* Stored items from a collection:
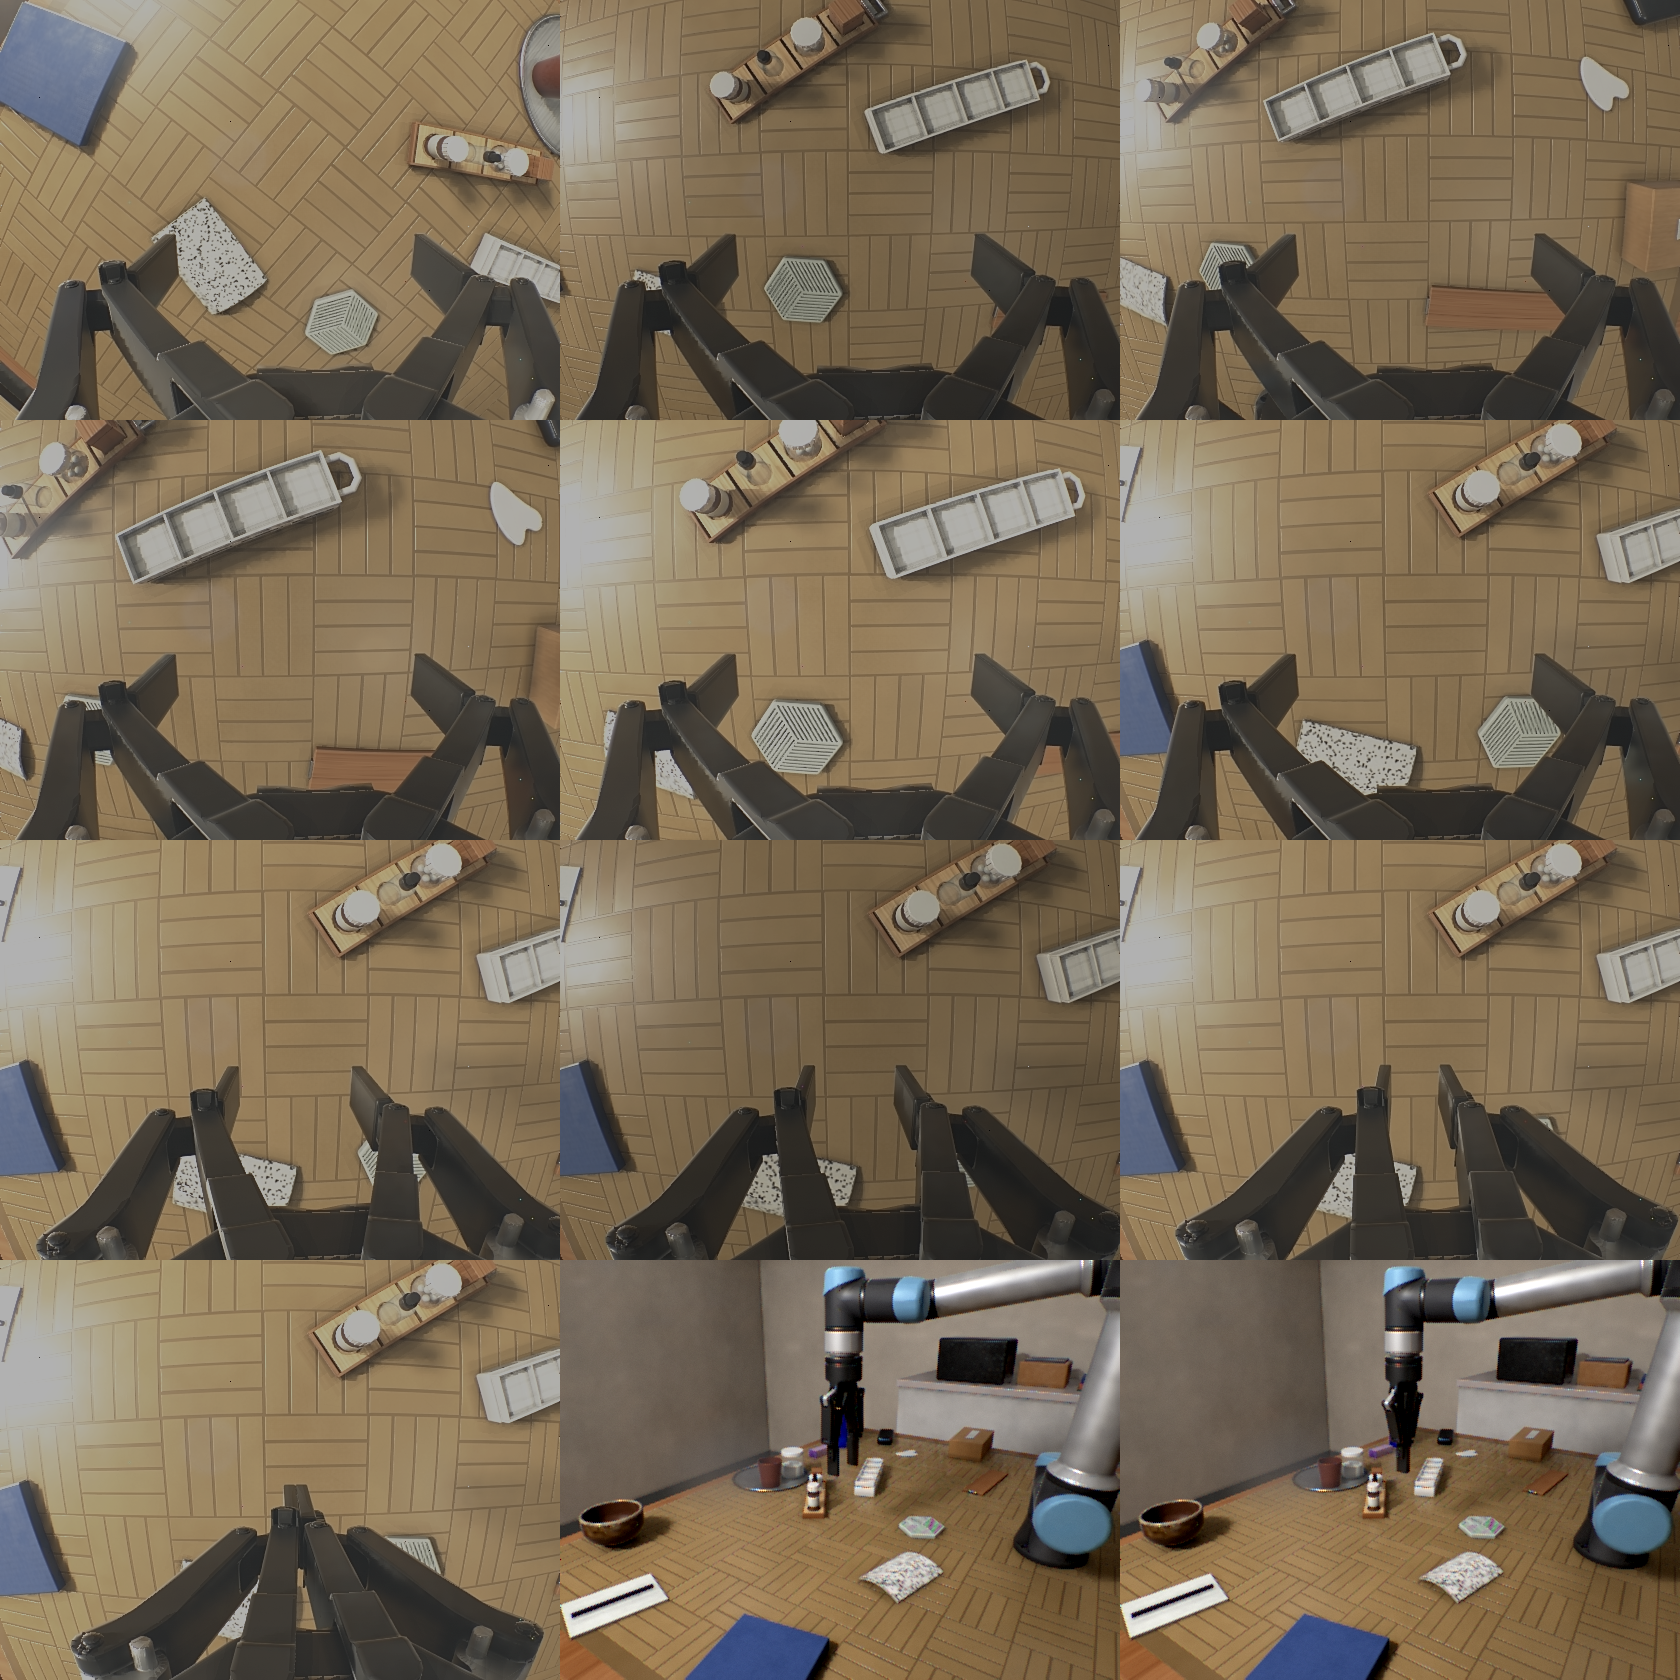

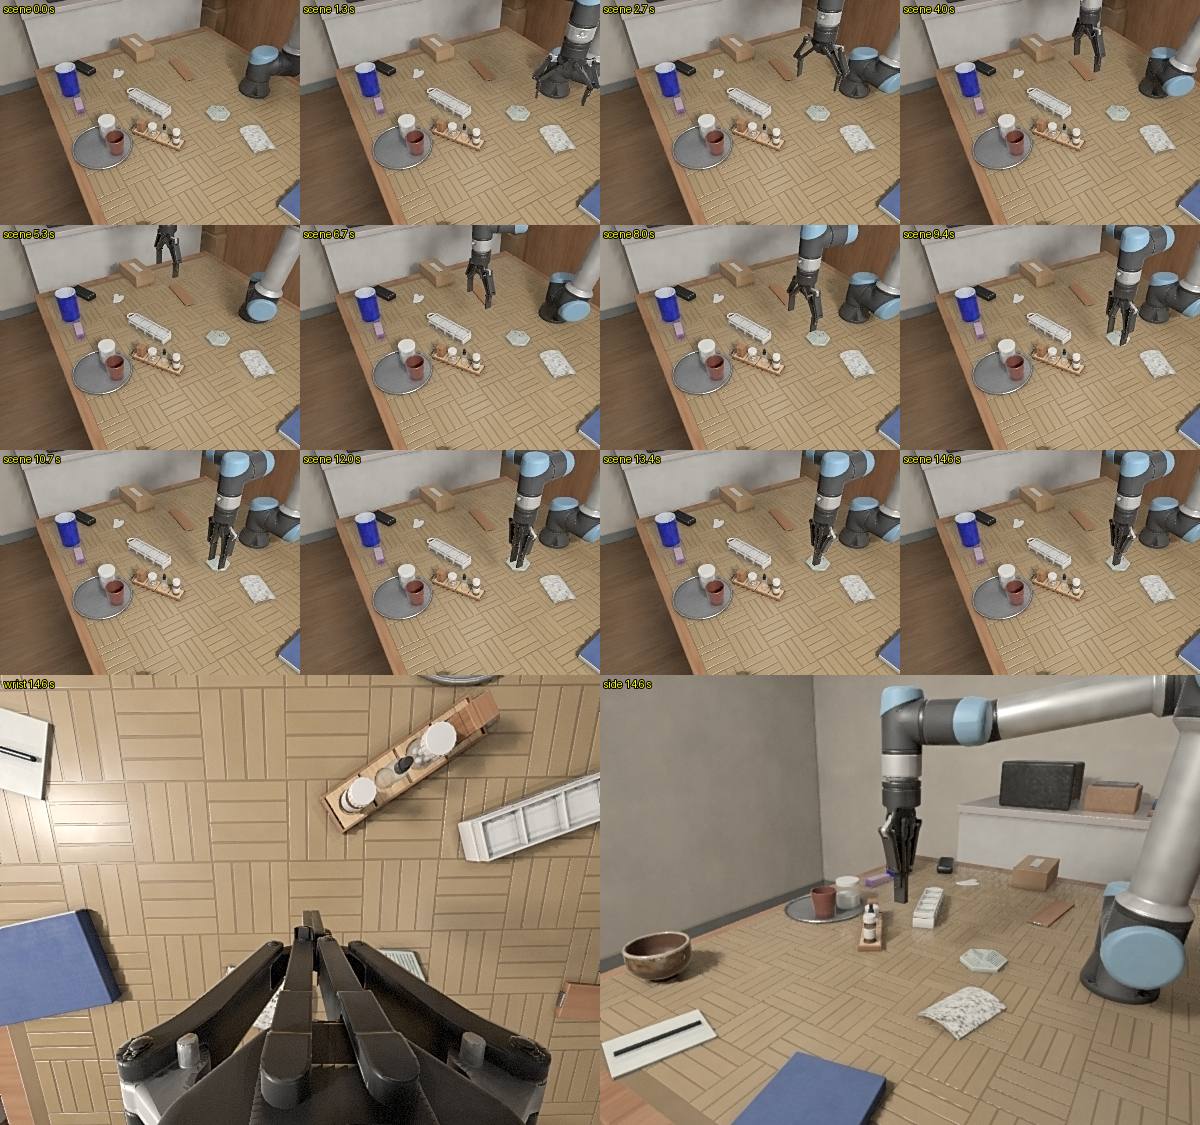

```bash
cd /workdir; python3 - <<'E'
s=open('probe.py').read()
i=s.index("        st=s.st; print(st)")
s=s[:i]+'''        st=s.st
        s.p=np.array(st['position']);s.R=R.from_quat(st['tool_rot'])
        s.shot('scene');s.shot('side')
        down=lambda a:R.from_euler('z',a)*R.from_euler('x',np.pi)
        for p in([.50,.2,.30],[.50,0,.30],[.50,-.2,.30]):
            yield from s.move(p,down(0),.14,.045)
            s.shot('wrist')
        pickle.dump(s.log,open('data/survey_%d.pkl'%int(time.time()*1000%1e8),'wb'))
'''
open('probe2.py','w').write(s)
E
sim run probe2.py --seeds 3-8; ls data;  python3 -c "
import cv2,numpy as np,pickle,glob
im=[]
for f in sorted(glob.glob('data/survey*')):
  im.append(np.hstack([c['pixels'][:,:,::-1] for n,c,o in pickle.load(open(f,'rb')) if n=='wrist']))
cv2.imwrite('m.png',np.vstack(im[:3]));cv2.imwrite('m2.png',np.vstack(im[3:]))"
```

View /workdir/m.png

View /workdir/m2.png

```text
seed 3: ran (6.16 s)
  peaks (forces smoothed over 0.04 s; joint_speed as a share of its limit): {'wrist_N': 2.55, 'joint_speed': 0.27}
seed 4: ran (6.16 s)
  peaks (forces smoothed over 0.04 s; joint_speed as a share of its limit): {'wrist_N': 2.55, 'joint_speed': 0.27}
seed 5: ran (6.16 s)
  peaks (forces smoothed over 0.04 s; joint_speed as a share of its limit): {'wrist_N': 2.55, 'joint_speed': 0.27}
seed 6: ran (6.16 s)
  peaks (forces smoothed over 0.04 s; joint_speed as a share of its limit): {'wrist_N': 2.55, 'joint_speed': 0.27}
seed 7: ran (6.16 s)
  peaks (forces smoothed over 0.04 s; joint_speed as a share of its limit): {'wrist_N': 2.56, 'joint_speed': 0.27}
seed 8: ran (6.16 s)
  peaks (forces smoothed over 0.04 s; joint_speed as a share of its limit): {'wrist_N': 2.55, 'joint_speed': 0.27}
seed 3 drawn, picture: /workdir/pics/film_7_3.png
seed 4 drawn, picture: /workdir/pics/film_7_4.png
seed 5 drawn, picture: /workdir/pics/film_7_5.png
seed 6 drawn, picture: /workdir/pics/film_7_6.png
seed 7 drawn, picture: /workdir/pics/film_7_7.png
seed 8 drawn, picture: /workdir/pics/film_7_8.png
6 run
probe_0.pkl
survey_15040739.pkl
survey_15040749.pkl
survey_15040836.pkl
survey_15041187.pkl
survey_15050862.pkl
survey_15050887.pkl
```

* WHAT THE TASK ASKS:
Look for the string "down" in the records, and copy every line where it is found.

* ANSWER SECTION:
        down=lambda a:R.from_euler('z',a)*R.from_euler('x',np.pi)
            yield from s.move(p,down(0),.14,.045)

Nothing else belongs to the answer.